The swagger / OpenApi documentation standard provides an easy way to help developers use your REST API. Python offers multiple modules to help you generate the swagger doc, and though they already make your life easier, there is always room to make life even more so.

I worked on the back-end of a web project that used the popular Flask web server and Marshmallow schema marshalling modules. Multiple Python modules already help generate the Swagger documentation, but it is always possible to make it even easier. That’s why I wrote easy swag.

Description

The easy swag module is built on the “flask_apispec” module and the “marshmallow” module. It contains two functions and a decorator:

  • set_error_schema(): sets the Marshmallow schema to be used as the error report for all REST API.
  • register_with_swagger_docs(): registers all swagger/OpenApi docs that have been declared with the Flask app.
  • swag(): the decorator that takes input and output schemas, the documentation string, tag and returned HTTP status code. It generates the proper doc.

Example

Here are a few excerpts from a demonstration Flask app.

First, register the Marshmallow schema used to report errors in the REST API. In this example, we declared an ExpectedError schema class.

Python
# Set the error schema used in function
# and documented in swagger doc.
set_error_schema(schemas.ExpectedError, ‘400, 403’)

Second, decorate the Flask route with the easy-swag decorator. For example, here is the /dogs route. It uses the @swag decorator, passing it the output schema, the documentation and tag. Because the REST end-point does not take input data and uses the default 200 status code for success, it does not need to be specified. As you can see, a single-line decorator is all it takes.

Python
@app.route(‘/dogs’, methods=[‘GET’])
@swag(output=schemas.Dogs, doc=‘Retrieve all dogs’, tag=‘dogs’)
def dogs_get_handler():
    # ... your implementation code would be here ...

The decorator supports these elements:

  • input: the input Marshmallow schema, describing the received JSON.
  • output: the output Marshmallow schema, describing the returned JSON.
  • doc: the documentation describing the REST end-point.
  • tag: the tag used to group related end-points together.
  • success: the status code returned in case of success.

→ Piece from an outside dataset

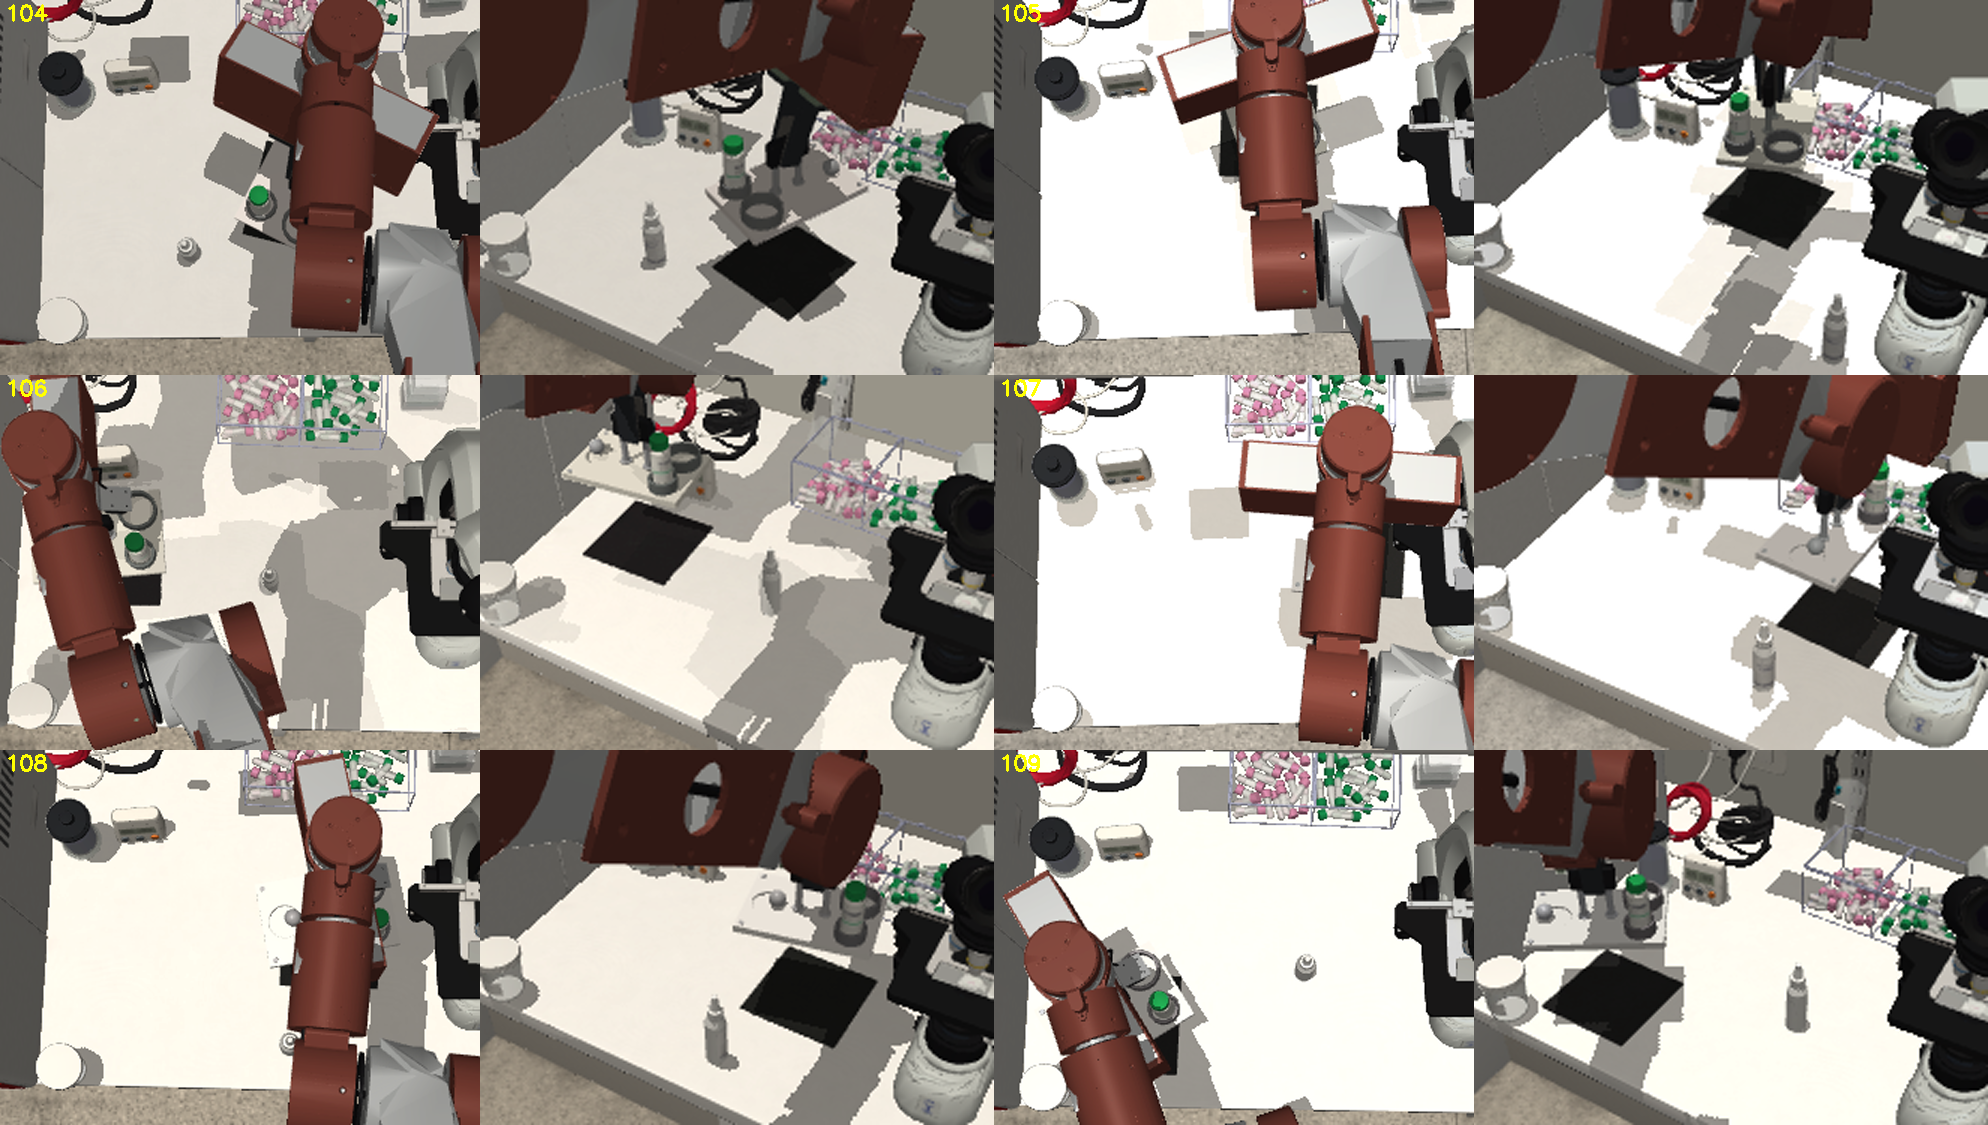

Finally, register all documentation that has been declared. A simple call to a function is all that’s needed. It takes the Flask app and the name of your REST API. Optionally, it can also take the version of your REST API and the URL under which to serve the OpenApi documentation.

Python
register_with_swagger_docs(app, title = ‘web-example-app’)

Availability

You can find the easy-swag module in a demonstration Flask app that I posted on GitHub as part of my resto repo.

The easy-swag module is contained in a single file in src/flask-app/easy_swag.py.